How does the concept of relativity impact the functionality of GPS?

GPS accounts for the effects of relativity to enhance the precision of time measurements. (B)

In the context of the soccer field trilateration example, what does each circle represent?

All the possible locations of the ball given its distance from a specific reference point. (A)

What is the key difference between 2D and 3D trilateration in the context of GPS?

2D trilateration uses circles to find a location on a plane, while 3D trilateration uses spheres to find a location in space. (D)

Which of the following scenarios can NOT be improved by the use of GPS technology?

Predicting the outcome of a coin flip. (B)

Which of the following is the MOST direct contribution of Gladys Mae West to the development of GPS?

Creating a highly accurate model of Earth's shape. (C)

If a GPS signal takes 0.08 seconds to reach a receiver from a satellite, and given that the signal travels at the speed of light (approximately $3 × 10^8$ meters per second), what is the approximate distance between the satellite and the receiver?

24,000 kilometers (A)

How did the initial use of GPS technology differ from its applications today?

Originally limited to navigation, now includes a wide array of location-based services. (B)

Flashcards

What is GPS?

A system using over 30 satellites orbiting Earth, communicating with receivers to determine location.

Key GPS Contributors

Gladys Mae West created a model of Earth's shape.

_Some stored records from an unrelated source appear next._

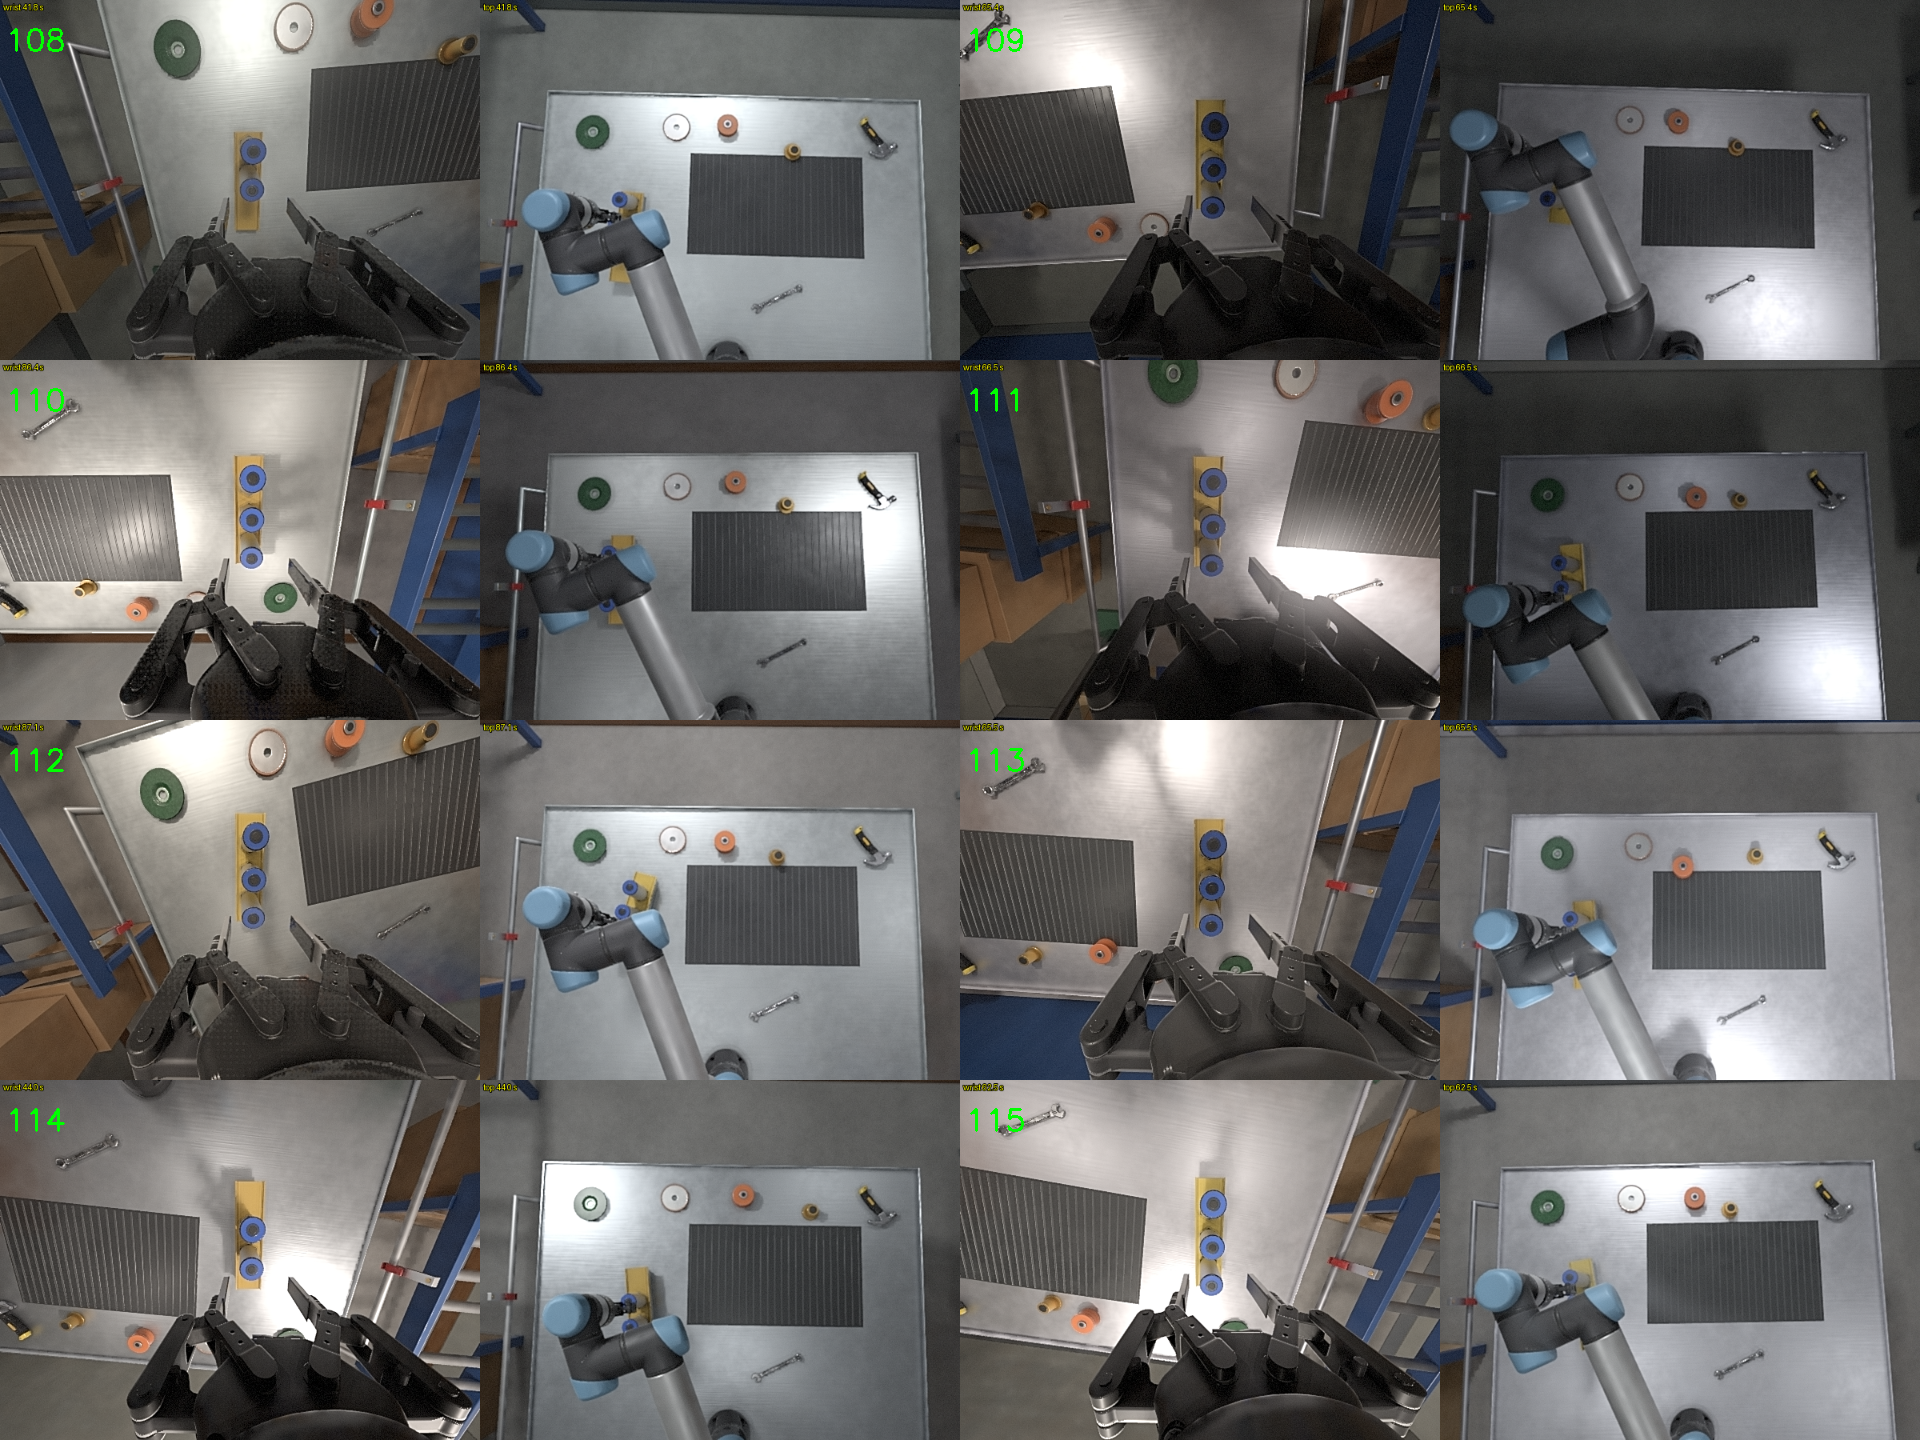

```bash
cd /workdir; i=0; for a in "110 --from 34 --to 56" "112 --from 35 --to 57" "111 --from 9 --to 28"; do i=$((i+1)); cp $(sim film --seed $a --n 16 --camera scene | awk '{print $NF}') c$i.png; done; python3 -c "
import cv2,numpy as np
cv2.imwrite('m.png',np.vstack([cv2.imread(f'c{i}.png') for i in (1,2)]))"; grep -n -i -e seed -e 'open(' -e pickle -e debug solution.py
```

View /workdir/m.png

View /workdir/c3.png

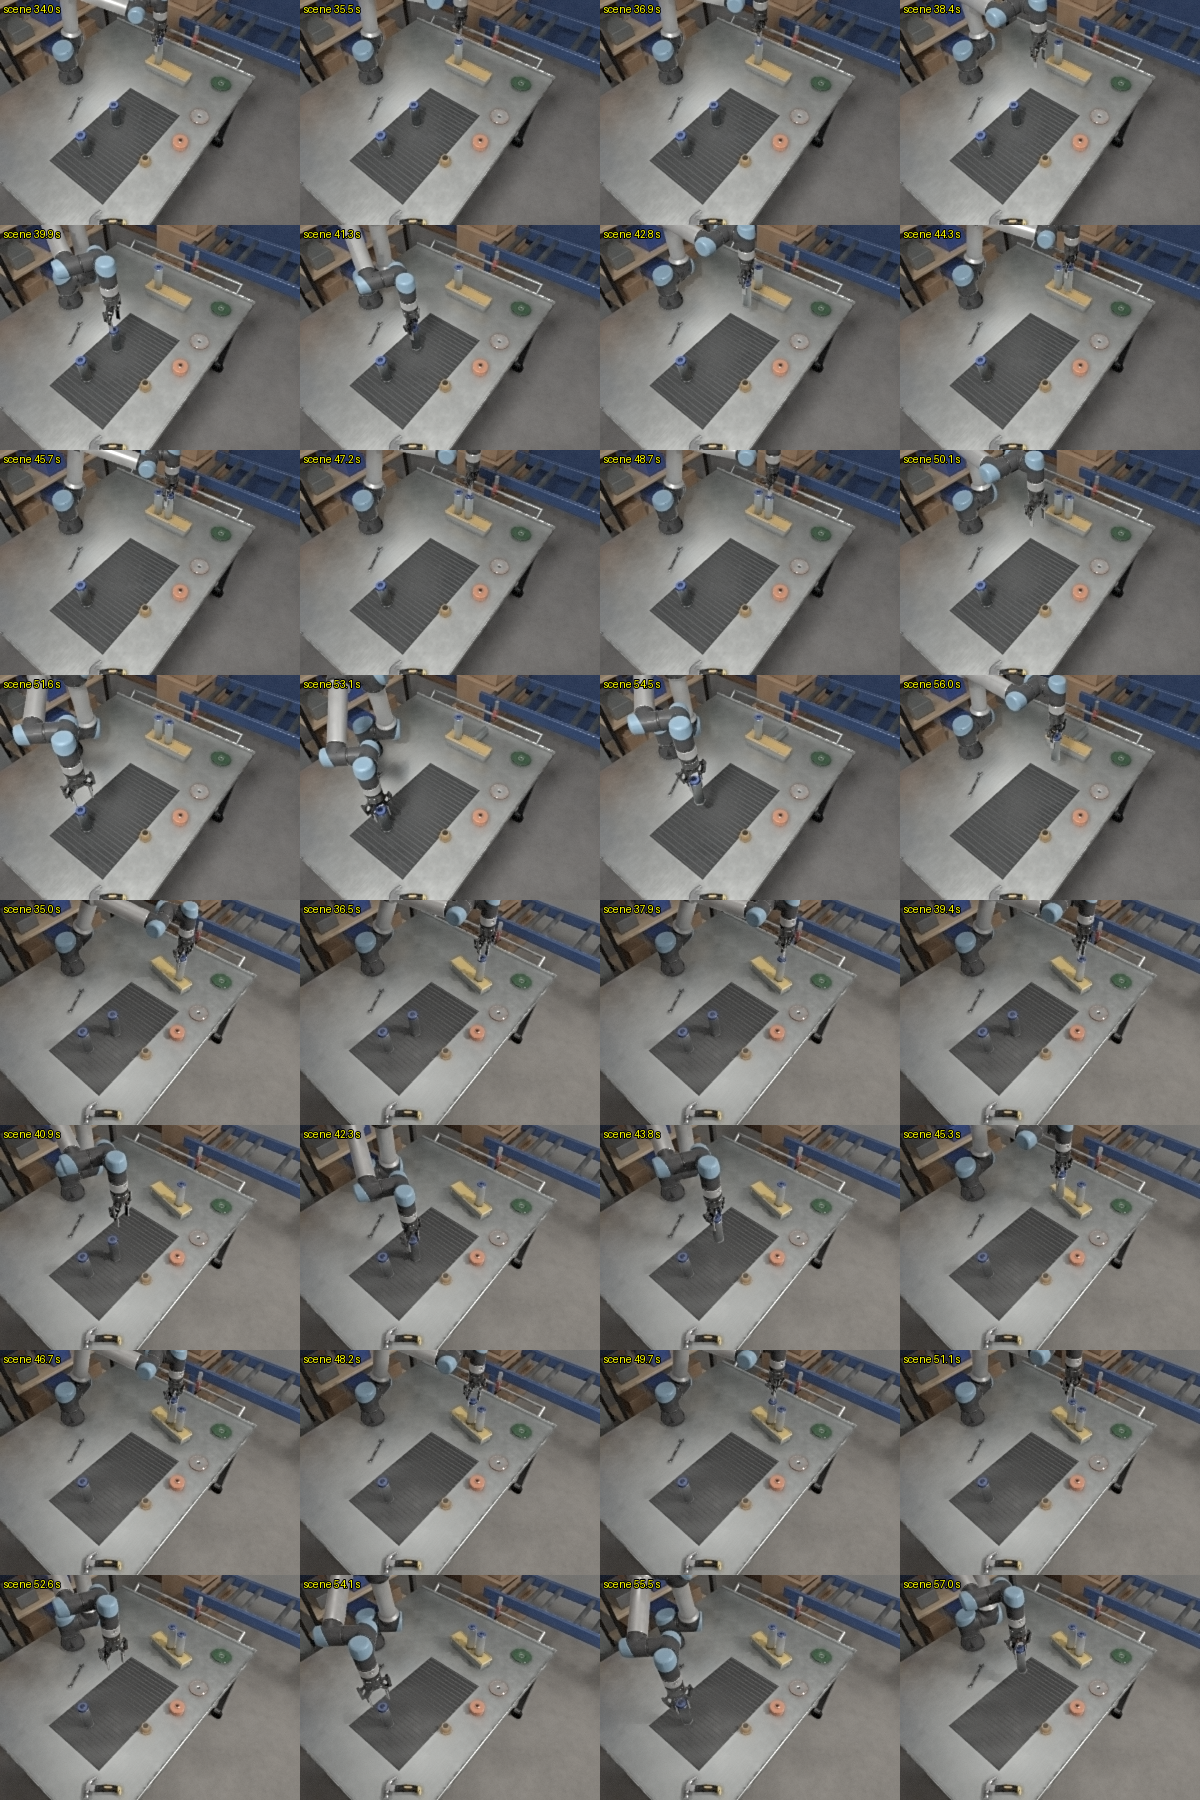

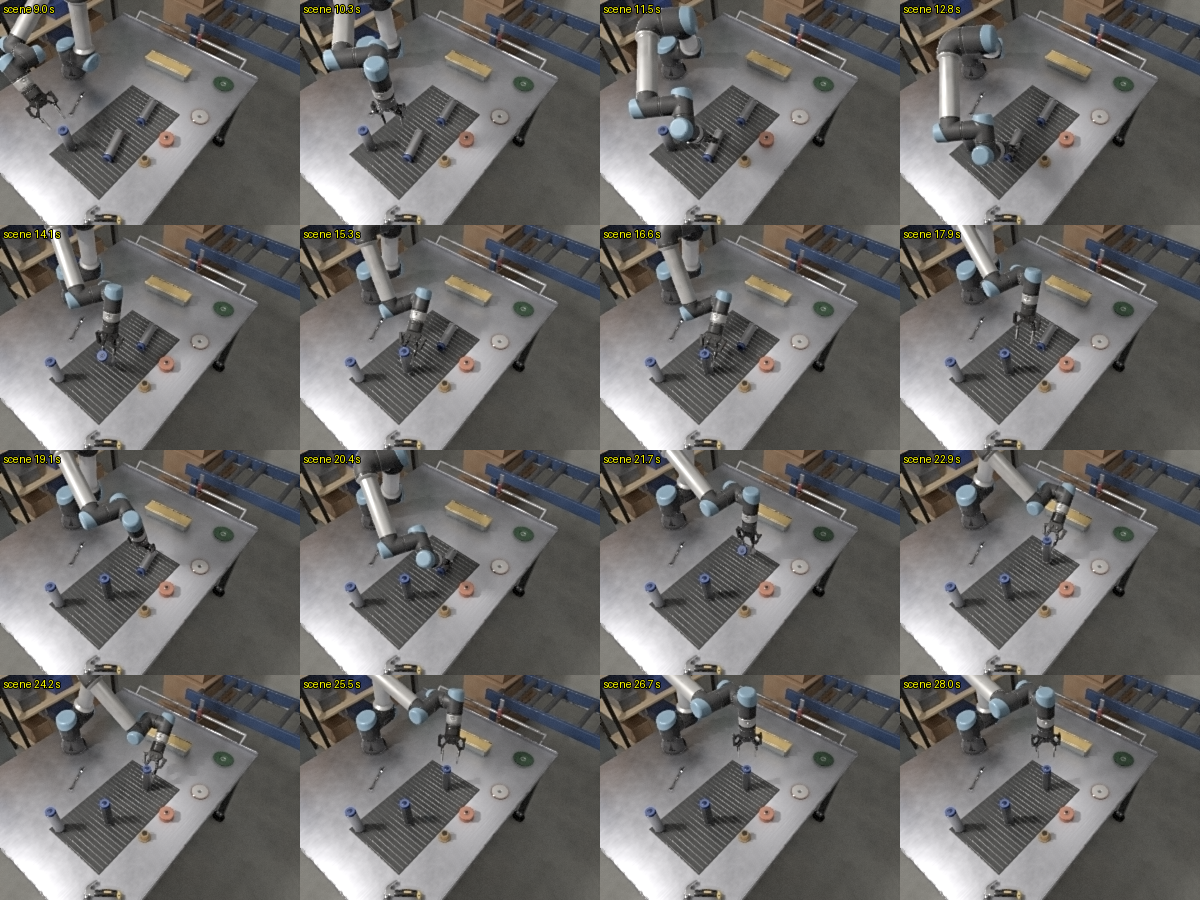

Physicists/engineers Roger Easton, Ivan Getting, and Bradford Parkinson made key contributions.

GPS Distance Calculation

Distance from a satellite to a receiver is calculated using: Distance = signal speed × signal time.

What is Trilateration?

Determining a point's location based on its distance from three other known points.

What is 2D Trilateration?

Involves using circles to find a location in two dimensions, like on a map.

What is 3D Trilateration?

Involves spheres to pinpoint a location in three dimensions, accounting for altitude.

Relativity in GPS

GPS adjusts time information to enhance location precision.

Common GPS Uses

Navigation, geotagging, geocaching, emergency response, weather forecasting, and disaster management.

GPS Accuracy

Modern GPS typically locates positions within approximately 5 meters.

Study Notes

• The initial satellite navigation system was developed in the 1950s for military applications.
• Civilian use of GPS started in the 1980s, achieving full functionality by 1994.
• The U.S. government is the owner and maintainer of the GPS system in North America.
• Gladys Mae West developed a model of Earth's shape, while Roger Easton, Ivan Getting, and Bradford Parkinson were key physicists/engineers involved in GPS development.

How GPS Works

• Over 30 GPS satellites orbit the Earth twice daily.
• Satellites utilize signals traveling at the speed of light to communicate with GPS receivers.
• The formula to calculate the distance from a satellite to a receiver is: Distance = signal speed × signal time.
• Atomic clocks are used to ensure time accuracy, which is essential for precise location tracking.

Trilateration

• Trilateration is a method used to determine a point's location based on its distance from three known points.
• GPS uses trilateration, not triangulation (which measures angles), to determine location.

2D Trilateration soccer field example

• Clues: The ball is 20m from the bottom right corner, 40m from the center of the field, and 15m from the center of the right goal.
• Steps:
  • Draw a circle with a 20m radius around the bottom right corner.
  • Draw a circle with a 40m radius around the center of the field.
  • Draw a circle with a 15m radius around the right goal center to pinpoint the exact location at one of two intersections.

2D vs. 3D Trilateration

• The soccer field example illustrates 2D trilateration, which uses circles.
• 3D trilateration, used by satellites, involves spheres to pinpoint a location on Earth.

Relativity

• GPS accounts for Einstein's theory of relativity, adjusting time information to enhance precision.

Common GPS Uses

• GPS is commonly used for navigation in smartphones, cars, planes, and ships.
• It assists with social media geotagging, geocaching, and emergency responses.
• GPS is also used in weather forecasting, disaster management, and location-based services.

Accuracy

• Modern GPS typically locates positions within approximately 5 meters.